73. Editorial Note
President Nixon met at the White House on June 16, 1971, with Indian Foreign Minister Swaran Singh. Ambassadors Jha and Keating were also present, as were Henry Kissinger and Joseph Sisco. Before the arrival of Singh and Jha, Kissinger briefed Nixon on the upcoming meeting. He recommended a combination of sympathy and firmness in dealing with Singh. Kissinger said: “Iʼve told Yahya that he had a personal channel through me to you. I am just trying to keep them [the Indians] from attacking for 3 months.” Returning to his advice on how to deal with Singh, Kissinger said: “You could say that you are directing that $60 million be made available for refugee support after July 1.” He anticipated that Foreign Minister Singh would be delighted. He [Page 183] added: “You will see whether you can get $20 million from other programs this month.” Kissinger further advised Nixon to tell Singh that “overt pressure on Pakistan would have a counter-productive effect, and that you are working with Yahya in your own way.”
President Nixonʼs meeting with Foreign Minister Singh began at 3:08 p.m. After an initial exchange of greetings, during which Nixon conveyed his congratulations to Prime Minister Gandhi on her electoral victory, Singh outlined the “tremendous problem” created for India by the influx of often destitute refugees from East Pakistan. He said that problems growing out of the influx impacted on India politically as well as economically. “In this situation, we seek your advice.” He expanded at length on the building crisis and observed “obviously some political settlement is needed.” Singh warned that unless something was done, and done quickly, dangerous instability would develop on the subcontinent.
Nixon asked Singh how he saw “the historical process working.” Singh observed that it appeared that Pakistan was reaching “the point of no return.” Nixon asked Singh to outline an outcome that “would be in Indiaʼs best interest.” He asked if India envisioned “an independent country” in East Pakistan. Singh replied: “We have no fixed position on that.”
Nixon assured Singh that Indiaʼs position was being well represented by Ambassador Jha and sympathetically reported from India by Ambassador Keating. Hence, Nixon said, “I am keenly aware of the problem.” He indicated his familiarity with the problems of poverty and instability that plagued the subcontinent, as well as the problems posed by population pressures. He said: “What we feel is one thing, what we can do is another.” Nixon noted that his administration was in regular contact with the Government of Pakistan, but added “the question is how we can discuss this matter with them … in a way that will maybe, may bring about action that would lead to amelioration of the situation.” He suggested to Singh that “the best course of action we think as a government is for us to, is for you to have confidence, and I want you to convey this to the Prime Minister on a completely off-the-record basis, you must have confidence that one, I am acutely aware of the problem. … Therefore, I will use all the persuasive methods that I can, but I must use them in the way that I think is the most effective.” He reiterated: “I am aware of the problem, I shall try to use my influence as effectively as possible.”

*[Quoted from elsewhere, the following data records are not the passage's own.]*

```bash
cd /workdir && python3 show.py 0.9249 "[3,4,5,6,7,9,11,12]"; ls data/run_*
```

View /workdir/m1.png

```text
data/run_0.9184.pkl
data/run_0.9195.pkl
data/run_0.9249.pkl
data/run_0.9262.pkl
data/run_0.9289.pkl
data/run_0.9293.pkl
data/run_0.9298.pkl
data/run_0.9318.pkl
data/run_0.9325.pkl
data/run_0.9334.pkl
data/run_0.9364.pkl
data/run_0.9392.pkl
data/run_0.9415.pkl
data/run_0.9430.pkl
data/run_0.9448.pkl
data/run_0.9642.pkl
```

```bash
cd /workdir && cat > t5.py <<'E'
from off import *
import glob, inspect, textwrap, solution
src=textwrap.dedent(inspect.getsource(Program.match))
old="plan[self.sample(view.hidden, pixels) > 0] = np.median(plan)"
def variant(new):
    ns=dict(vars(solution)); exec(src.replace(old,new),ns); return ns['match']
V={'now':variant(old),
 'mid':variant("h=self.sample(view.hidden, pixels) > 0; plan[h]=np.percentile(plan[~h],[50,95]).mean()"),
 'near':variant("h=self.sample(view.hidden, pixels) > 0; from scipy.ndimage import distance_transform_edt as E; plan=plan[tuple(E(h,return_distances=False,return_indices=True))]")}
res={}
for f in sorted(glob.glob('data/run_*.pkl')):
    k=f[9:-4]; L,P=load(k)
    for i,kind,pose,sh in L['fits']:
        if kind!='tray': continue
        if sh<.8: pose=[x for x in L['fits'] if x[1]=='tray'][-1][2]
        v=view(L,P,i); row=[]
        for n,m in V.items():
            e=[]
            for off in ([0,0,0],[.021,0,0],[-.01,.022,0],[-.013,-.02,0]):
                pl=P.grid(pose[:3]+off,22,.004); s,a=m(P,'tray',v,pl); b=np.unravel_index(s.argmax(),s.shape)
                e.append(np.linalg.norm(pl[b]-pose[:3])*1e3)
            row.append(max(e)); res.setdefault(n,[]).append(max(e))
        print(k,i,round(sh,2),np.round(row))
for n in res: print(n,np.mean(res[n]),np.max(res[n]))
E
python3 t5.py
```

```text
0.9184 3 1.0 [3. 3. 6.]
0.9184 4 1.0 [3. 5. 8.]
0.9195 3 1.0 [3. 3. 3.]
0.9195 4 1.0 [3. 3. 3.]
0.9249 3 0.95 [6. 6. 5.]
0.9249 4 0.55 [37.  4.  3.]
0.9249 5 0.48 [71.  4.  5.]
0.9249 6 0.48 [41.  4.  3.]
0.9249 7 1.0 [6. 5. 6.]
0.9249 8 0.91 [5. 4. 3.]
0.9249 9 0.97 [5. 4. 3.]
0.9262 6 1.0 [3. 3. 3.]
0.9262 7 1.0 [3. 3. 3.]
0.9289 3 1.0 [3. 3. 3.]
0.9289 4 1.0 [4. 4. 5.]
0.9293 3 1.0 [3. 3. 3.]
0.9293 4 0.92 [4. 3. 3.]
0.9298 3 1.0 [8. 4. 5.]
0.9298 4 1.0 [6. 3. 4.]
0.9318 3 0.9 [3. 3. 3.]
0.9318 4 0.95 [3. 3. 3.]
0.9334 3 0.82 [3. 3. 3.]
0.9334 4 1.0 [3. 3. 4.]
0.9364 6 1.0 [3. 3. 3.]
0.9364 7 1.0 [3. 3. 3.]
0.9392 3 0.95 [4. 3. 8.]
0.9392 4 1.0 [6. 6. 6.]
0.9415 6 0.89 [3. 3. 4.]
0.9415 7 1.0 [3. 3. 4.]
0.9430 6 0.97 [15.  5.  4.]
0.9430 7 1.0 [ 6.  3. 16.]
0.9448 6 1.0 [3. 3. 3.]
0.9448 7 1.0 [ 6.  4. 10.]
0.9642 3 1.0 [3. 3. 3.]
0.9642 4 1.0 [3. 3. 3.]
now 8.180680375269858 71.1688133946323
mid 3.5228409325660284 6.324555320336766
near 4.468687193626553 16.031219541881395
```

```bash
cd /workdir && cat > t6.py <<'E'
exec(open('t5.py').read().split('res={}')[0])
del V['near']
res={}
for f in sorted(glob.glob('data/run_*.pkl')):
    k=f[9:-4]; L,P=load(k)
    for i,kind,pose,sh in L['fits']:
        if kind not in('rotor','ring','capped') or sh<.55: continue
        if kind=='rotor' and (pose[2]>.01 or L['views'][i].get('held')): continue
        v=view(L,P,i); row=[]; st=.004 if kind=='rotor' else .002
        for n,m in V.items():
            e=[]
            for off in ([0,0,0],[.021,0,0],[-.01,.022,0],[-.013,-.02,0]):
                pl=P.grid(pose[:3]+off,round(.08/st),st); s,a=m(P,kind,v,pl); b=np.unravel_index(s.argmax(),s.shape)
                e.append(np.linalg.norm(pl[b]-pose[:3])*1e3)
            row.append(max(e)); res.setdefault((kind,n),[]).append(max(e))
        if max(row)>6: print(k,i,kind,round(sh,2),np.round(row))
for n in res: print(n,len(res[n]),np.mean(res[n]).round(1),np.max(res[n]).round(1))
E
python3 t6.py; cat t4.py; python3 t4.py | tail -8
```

Turning to the specific problem of the refugees, Nixon said that he was considering various options in attempting to help deal with the situation. He noted that there were only 15 days left in the fiscal year and added that it would be possible to provide $20 million to India before July 1. He said that after July 1 the United States would be able [Page 184] to provide an additional $50 million for refugee assistance, subject to Congressional approval. “I realize that that does not get at the long-range problem. The long-range problem is how do you stop this inflow of people. How maybe youʼd start having them turn around and start outflowing them.” … “You brought to my attention when you met me. The Prime Minister, and Ambassador Keating all brought to my attention, and I am convinced of the seriousness of the problem. I will try to find methods that I think will be effective. … It must not be in a way that appears that weʼre, that what has happened here is that the United States is inserting itself into basically an internal situation.” Nixon emphasized that the parties involved must arrive at their own solution, rather than have one imposed on them. “In the meantime,” he said, it was important “to keep as cool as possible, in terms of charges and counter-charges. … You can count on our financial assistance to the extent that we are able.”
Singh expressed his appreciation for the financial assistance offered by Nixon. He reverted, however, to the question posed for India by the continuing flow of refugees. The fundamental question he said was how to stop it. Nixon replied that he was aware that “the funds, while essential, [deal] with a temporary problem.” He recognized that it was not possible to “buy the problem away.” “The problem is going to go away only as the deeper causes are resolved. And I am aware of that. How we get at those deeper causes is very sensitive problem.” Nixon went on to say: “I donʼt think anything, however, certainly at this point, would be served by any indication of the United States putting public pressure on Pakistan. That I know would be wrong if we want to accomplish our goal.” He suggested that quiet diplomacy would be much more effective. (National Archives, Nixon Presidential Materials, White House Tapes, Conversation between President Nixon and Indian Foreign Minister Singh, June 16, 1971, 2:58–3:41 p.m., Oval Office, Conversation No. 523–2) A transcript of this conversation is published in Foreign Relations, 1969–1976, volume E–7, Documents on South Asia, 1969–1972, Document 138.